The NMR at Monash also has a diffusion probe. Diffusion NMR is a very valuable but rare technique that allows measurement of the diffusion rate of ions with samples. For example, we can measure the diffusion rate of lithium ions in materials such as ionic liquids or plastic crystals.

Sun Simulator, Oriel

Andrew.Nattestad@eng.monash.edu.au, 03 9905 4924
Simon.Thompson@eng.monash.edu.au , 03 9905 4924
           
The solar simulator testing equipment at Monash is based around an Oriel sun simulator with a 1000W Xe source and an AM1.5 filter. This is connected to a Keithly 2400 source meter, controlled by ‘home brew’ code written in lab view. The set up includes a filter wheel in order to test at different light intensities, as well as a heating block for elevated temperature testing. Testing software includes I-V curve measurements, decay testing and stability testing.

Viscometer, Anton Paar

Kevin.Fraser@sci.monash.edu.au, 03 9905 4535
Patrick.Howlett@eng.monash.edu.au, 03 9905 3247

Viscosity is the degree to which a fluid resists flow under an applied force. It describes the internal friction of a moving fluid.

VMP2/Z multichannel Potentiostat , PAR

Patrick.Howlett@eng.monash.edu.au, 03 9905 3247
Bjorn.Winther-Jensen@eng.monash.edu.au, 03 9905 5343

The VMP is a 14-channel potentiostat with build-in impedance spectroscopy. The equipment is a general tool for corrosion and electrochemical experiments. 12 channels are equipped with faraday cages with air and nitrogen supply, one channel is reserved for a Microcapillary electrochemical cell set-up and one channel is connected to the Ar drybox. 
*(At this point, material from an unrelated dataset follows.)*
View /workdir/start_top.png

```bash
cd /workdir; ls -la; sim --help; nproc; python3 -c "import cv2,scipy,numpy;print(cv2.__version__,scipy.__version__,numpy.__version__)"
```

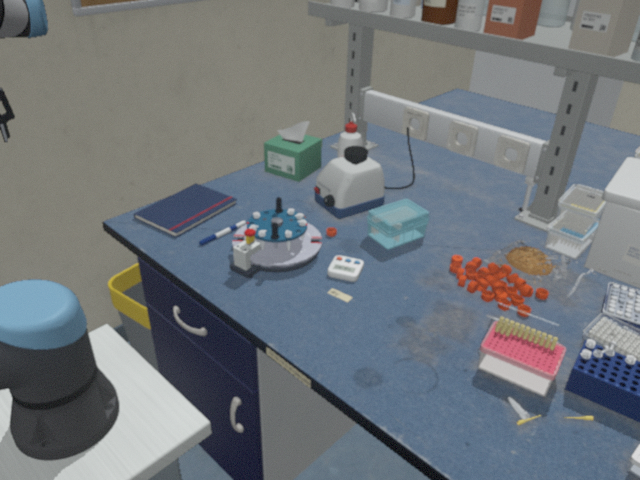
4-point Conductivity  Probe, Jandel

Jenny.Pringle@sci.monash.edu.au, 03 9905 8387
Bjorn.Winther-Jensen@eng.monash.edu.au, 03 9905 5343

The four point conductivity probe allows the conductivity or resistivity of solid samples to be determined. There are four tips, with the probes arranged in either a square or linear array. This apparatus is ideal for measuring the conductivity of small solid samples, powders pressed into pellets, or materials coated onto substrates e.g. conducting polymers coated onto plastic.